Woman lost @metaverse Instagram handle days after Facebook name change



Liu Guanguan / China News Service
Thea-Mai Baumann had been posting on Instagram using the @metaverse handle for almost a decade when her account was deactivated on November 2nd.
“Your account has been blocked from pretending to be someone else,”[ads1]; the app told her.
Baumann was not quite sure what had happened, but the timing was curious. The account block came just days after Facebook announced its new name, Meta. CEO Mark Zuckerberg said the name reflected the company’s new focus on the vision of the meta-verse, a virtual world meant to facilitate commerce, communication and more. Baumann’s @metaverse handle was suddenly a hot item.
This story is a decade of my life and work. “I did not want my contribution to the meta-verse deleted from the Internet,” Baumann told The New York Times. “It happens to women in technology, to women of color in technology, all the time.”
In 2012, when Baumann started Metaverse Makeovers, she grabbed the Instagram handle @metaverse to showcase her art and technology. The Australian had created an app that would display virtual holograms of the company’s nail designs. She envisioned making a whole line of clothes and accessories that would almost be expanded. After five years, funding ran dry, and she began using her Instagram account to promote her other work.
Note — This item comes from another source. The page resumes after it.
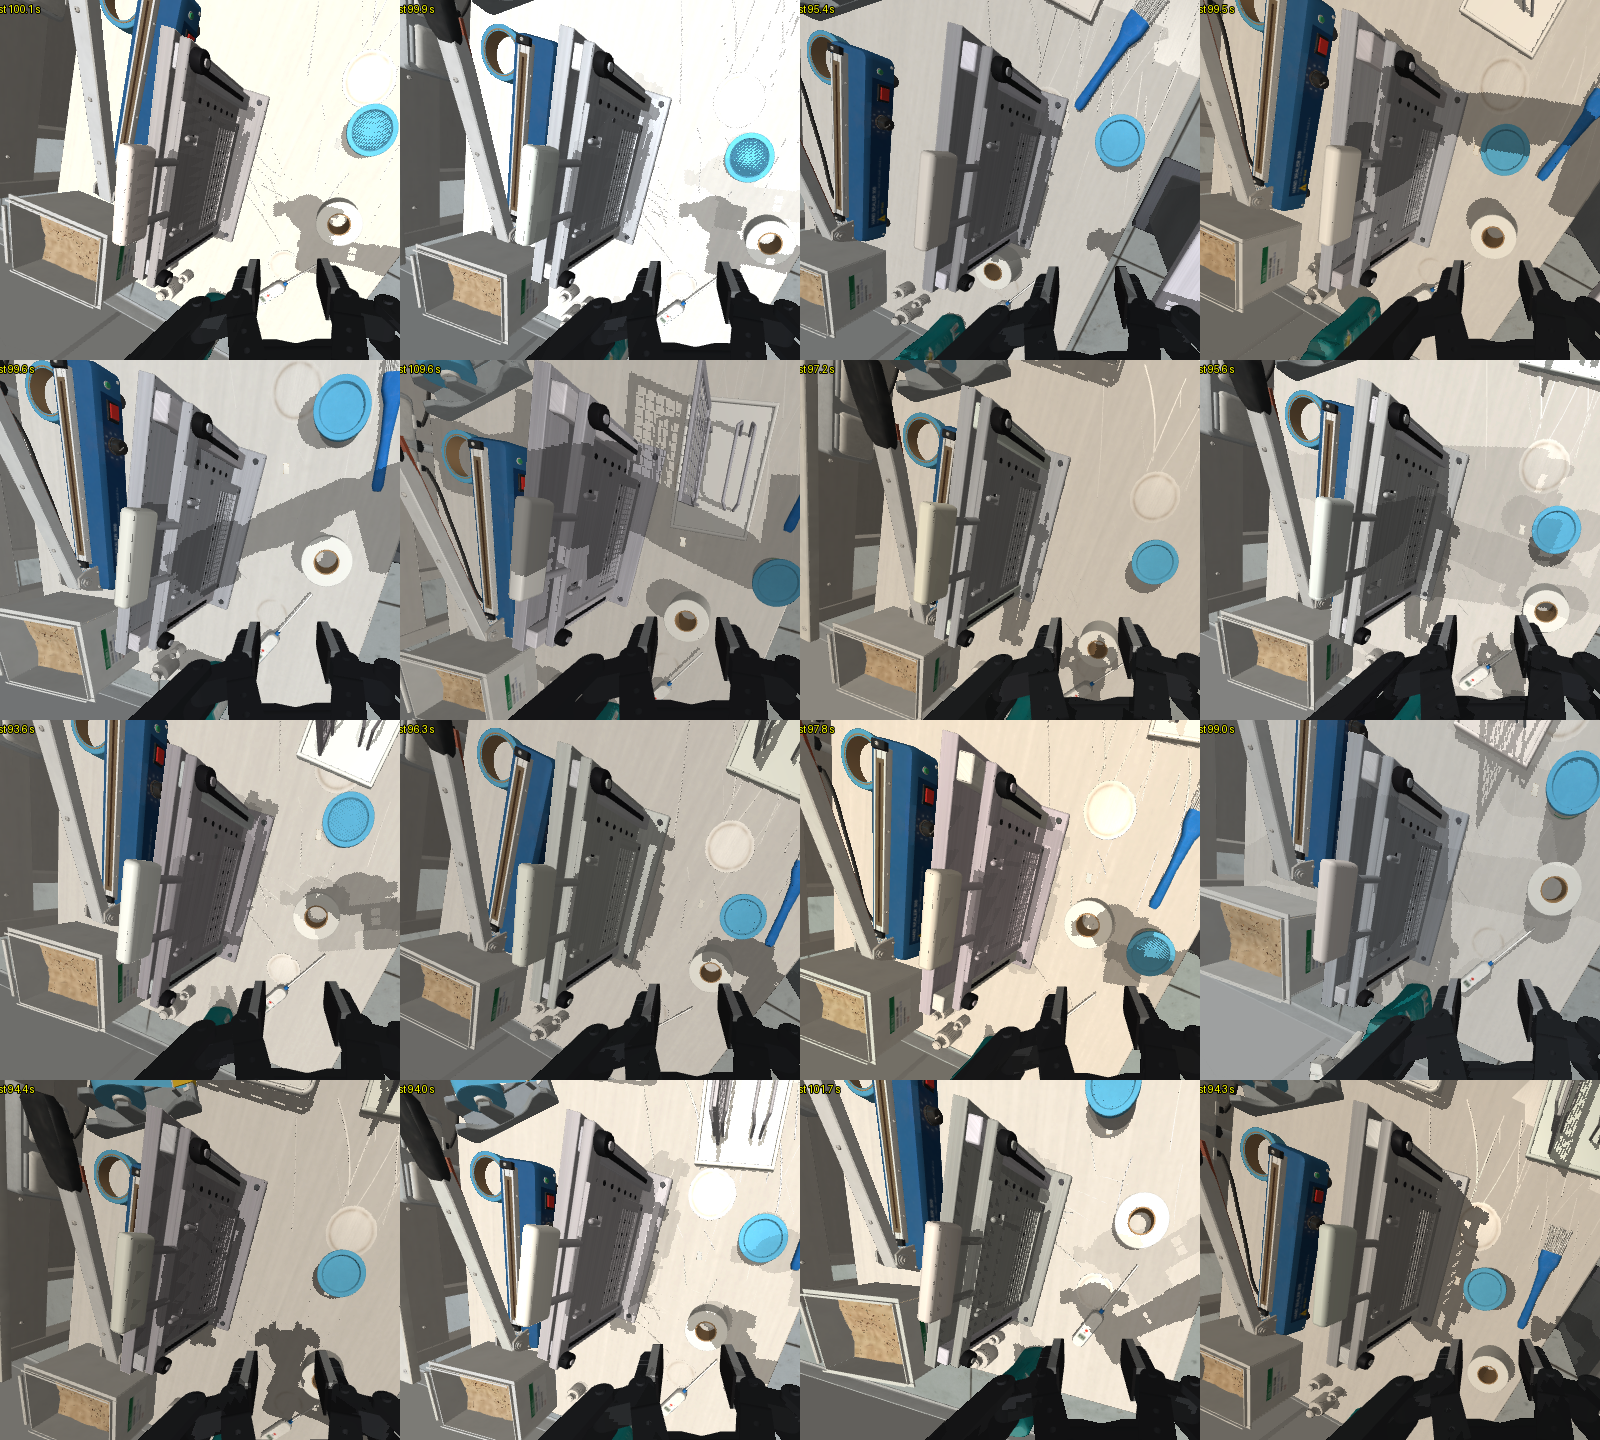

Baumann’s @metaverse account went relatively unnoticed over the years, attracting fewer than 1,000 followers. Then Facebook changed its name.
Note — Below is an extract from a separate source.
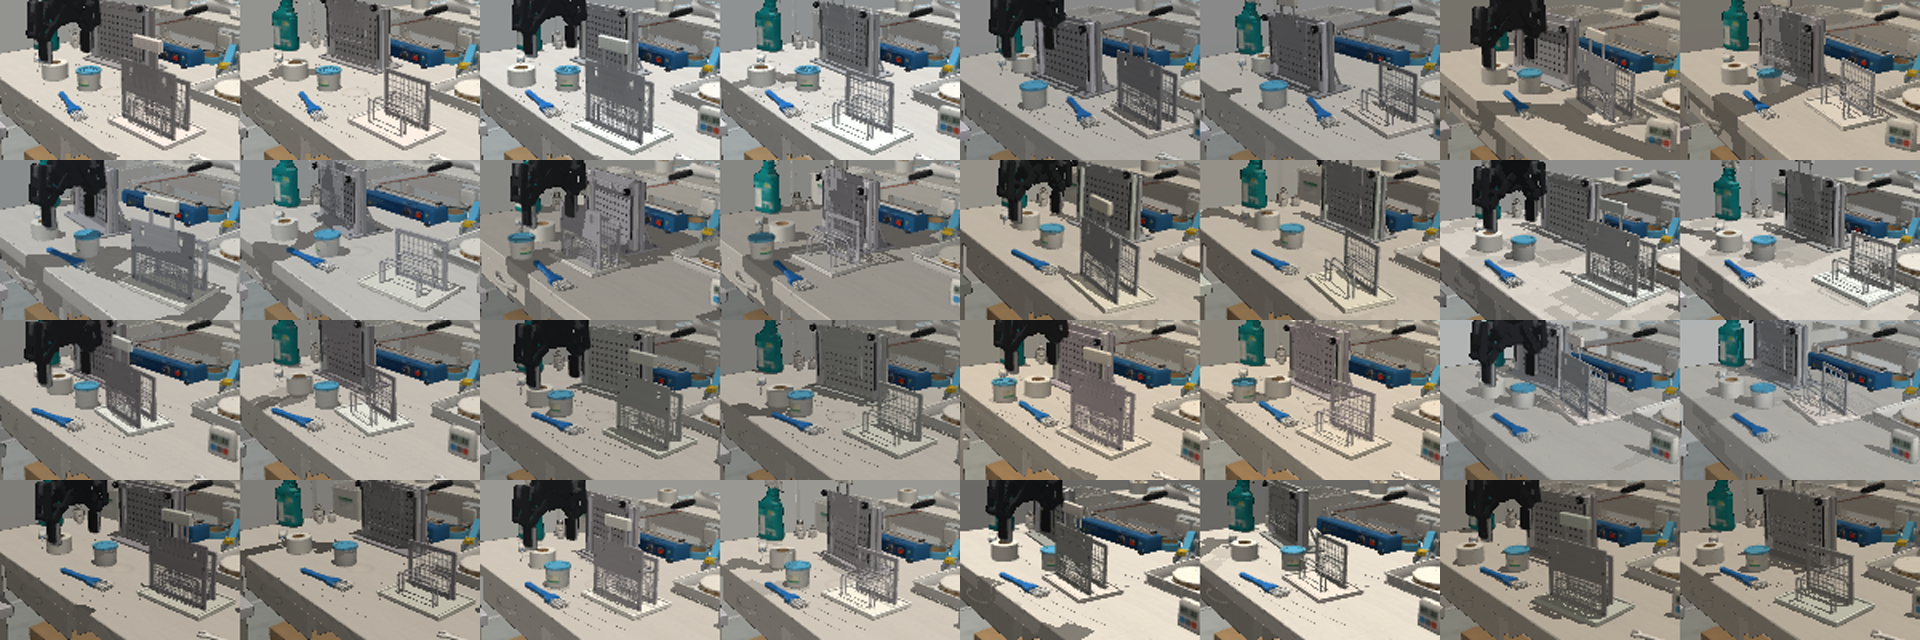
On October 28, Zuckerberg announced the change in his Connect 2021 keynote, saying that the Facebook name “just does not include everything we do.” Zuckerberg had been selling his idea of the metaverse for several months, telling The Verge in an interview last summer that “the metaverse is a vision that spans many companies – the entire industry,” he said. “It is certainly not something that a company is going to build.”
Baumann, with his many years of experience in running a company based around and named after the concept, would apparently be an ideal partner in that venture.
After Zuckerberg’s keynote, Baumann began receiving unsolicited messages on Instagram, including someone offering to buy @metaverse from her. However, one person gave a warning: “fb are not going to buy it, they are taking it.”
It is unclear whether Meta / Facebook had anything to do with Baumann losing access to her account. Baumann tried to confirm her identity with Instagram, but she did not receive a response for several weeks. She tried to work with an intellectual property lawyer to see what rights she had to get her account back, but she could not afford their services.
When a journalist heard about the story, things changed. On December 4, two days after a New York Times reporter contacted Meta about the account, Baumann suddenly gained access to @metaverse again.
“This account was mistakenly removed for counterfeiting and we have now restored it,” Stepha Otway, a Meta spokeswoman, told Ars. “We are sorry that this happened.”
Baumann’s experience can have a cooling effect on companies ‘and individuals’ willingness to participate in social media for fear of having their online identity arbitrarily confiscated. “Facebook has largely unimpeded discretion in assigning people’s Instagram usernames,” Rebecca Giblin, director of the Intellectual Property Research Institute of Australia at the University of Melbourne, told The New York Times. “There can be good reasons for that – for example, if they are offensive or pretend to be someone in a way that causes confusion.”
“But the @metaverse example highlights the breadth of this power,” Giblin said. Users “have essentially no rights.”